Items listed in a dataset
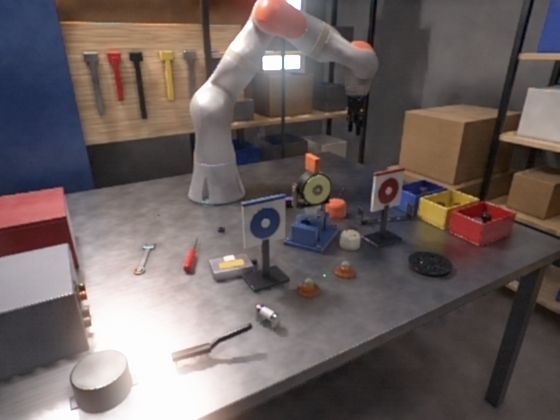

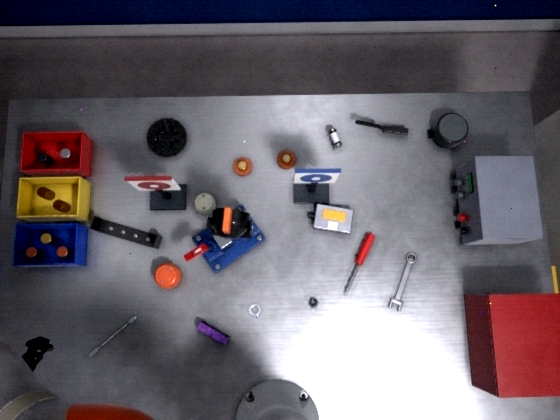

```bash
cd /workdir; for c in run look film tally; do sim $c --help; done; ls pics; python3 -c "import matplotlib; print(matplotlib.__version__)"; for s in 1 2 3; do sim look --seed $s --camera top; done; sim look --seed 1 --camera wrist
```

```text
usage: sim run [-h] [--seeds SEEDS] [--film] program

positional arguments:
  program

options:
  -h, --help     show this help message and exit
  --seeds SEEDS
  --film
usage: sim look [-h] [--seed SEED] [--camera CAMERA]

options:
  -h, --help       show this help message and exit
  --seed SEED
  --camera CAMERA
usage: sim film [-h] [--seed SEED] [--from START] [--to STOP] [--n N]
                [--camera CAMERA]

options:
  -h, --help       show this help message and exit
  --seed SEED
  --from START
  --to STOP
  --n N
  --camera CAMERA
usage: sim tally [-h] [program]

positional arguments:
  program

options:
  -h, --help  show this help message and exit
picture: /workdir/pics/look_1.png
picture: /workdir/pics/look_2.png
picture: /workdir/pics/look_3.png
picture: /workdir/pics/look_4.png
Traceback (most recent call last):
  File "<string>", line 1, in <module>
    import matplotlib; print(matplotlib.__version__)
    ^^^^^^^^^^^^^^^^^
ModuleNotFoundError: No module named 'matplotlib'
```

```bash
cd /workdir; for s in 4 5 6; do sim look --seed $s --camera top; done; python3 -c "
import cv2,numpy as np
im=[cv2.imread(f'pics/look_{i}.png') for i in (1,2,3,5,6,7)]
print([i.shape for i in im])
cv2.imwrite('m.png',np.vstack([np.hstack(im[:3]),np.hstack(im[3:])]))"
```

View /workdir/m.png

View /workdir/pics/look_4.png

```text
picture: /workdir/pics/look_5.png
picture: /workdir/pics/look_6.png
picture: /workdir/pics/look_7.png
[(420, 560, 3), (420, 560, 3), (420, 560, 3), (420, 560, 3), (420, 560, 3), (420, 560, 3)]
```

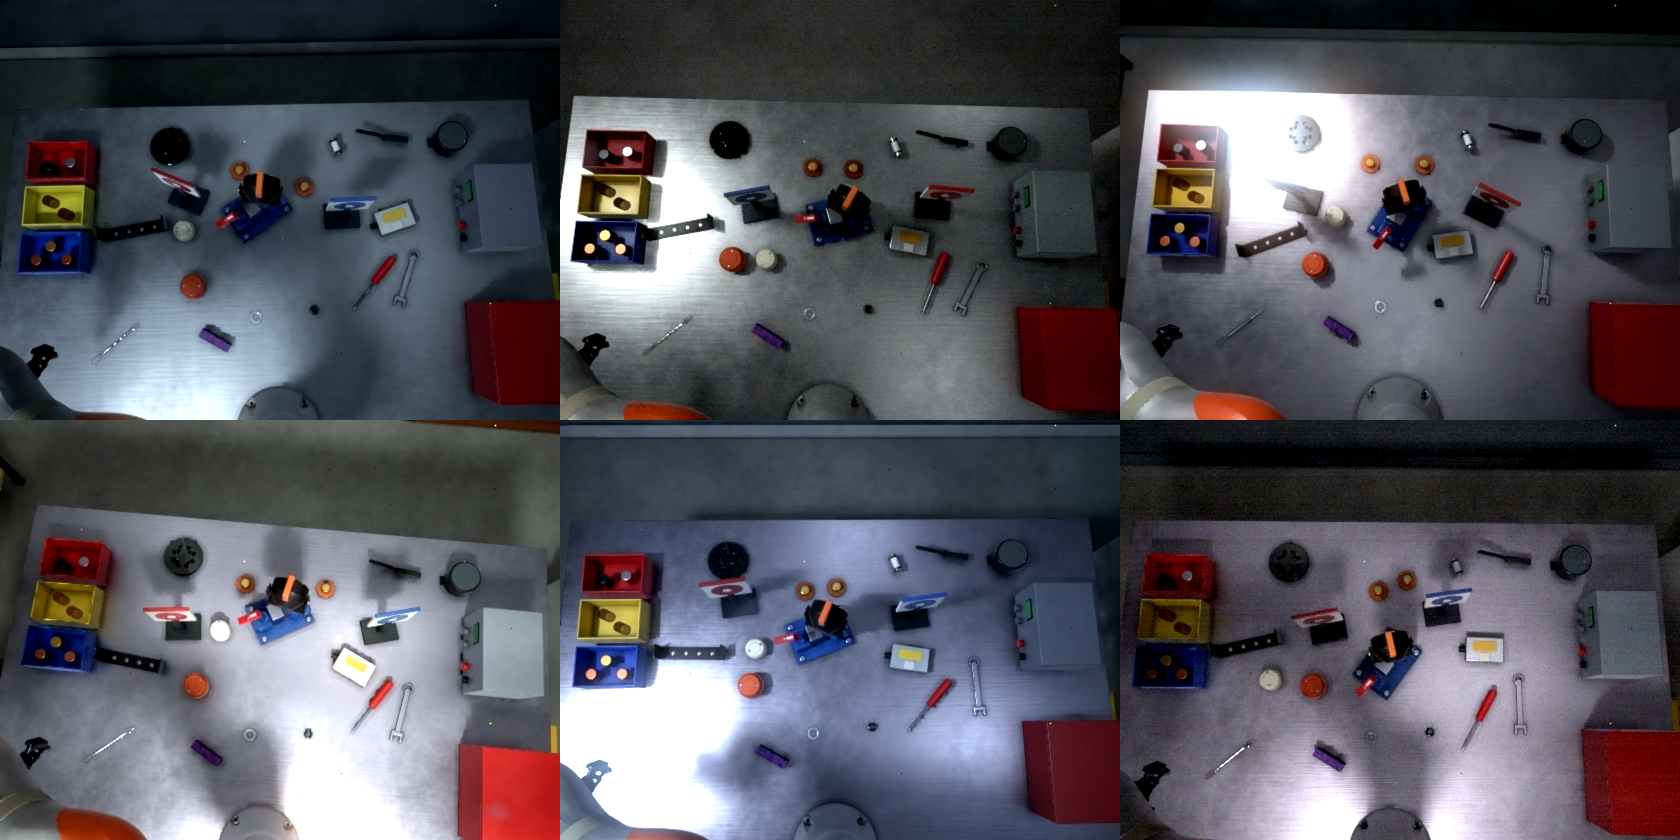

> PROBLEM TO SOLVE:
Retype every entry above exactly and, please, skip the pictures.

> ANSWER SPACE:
```bash
cd /workdir; for c in run look film tally; do sim $c --help; done; ls pics; python3 -c "import matplotlib; print(matplotlib.__version__)"; for s in 1 2 3; do sim look --seed $s --camera top; done; sim look --seed 1 --camera wrist
```

```text
usage: sim run [-h] [--seeds SEEDS] [--film] program

positional arguments:
  program

options:
  -h, --help     show this help message and exit
  --seeds SEEDS
  --film
usage: sim look [-h] [--seed SEED] [--camera CAMERA]

options:
  -h, --help       show this help message and exit
  --seed SEED
  --camera CAMERA
usage: sim film [-h] [--seed SEED] [--from START] [--to STOP] [--n N]
                [--camera CAMERA]

options:
  -h, --help       show this help message and exit
  --seed SEED
  --from START
  --to STOP
  --n N
  --camera CAMERA
usage: sim tally [-h] [program]

positional arguments:
  program

options:
  -h, --help  show this help message and exit
picture: /workdir/pics/look_1.png
picture: /workdir/pics/look_2.png
picture: /workdir/pics/look_3.png
picture: /workdir/pics/look_4.png
Traceback (most recent call last):
  File "<string>", line 1, in <module>
    import matplotlib; print(matplotlib.__version__)
    ^^^^^^^^^^^^^^^^^
ModuleNotFoundError: No module named 'matplotlib'
```

```bash
cd /workdir; for s in 4 5 6; do sim look --seed $s --camera top; done; python3 -c "
import cv2,numpy as np
im=[cv2.imread(f'pics/look_{i}.png') for i in (1,2,3,5,6,7)]
print([i.shape for i in im])
cv2.imwrite('m.png',np.vstack([np.hstack(im[:3]),np.hstack(im[3:])]))"
```

View /workdir/m.png

View /workdir/pics/look_4.png

```text
picture: /workdir/pics/look_5.png
picture: /workdir/pics/look_6.png
picture: /workdir/pics/look_7.png
[(420, 560, 3), (420, 560, 3), (420, 560, 3), (420, 560, 3), (420, 560, 3), (420, 560, 3)]
```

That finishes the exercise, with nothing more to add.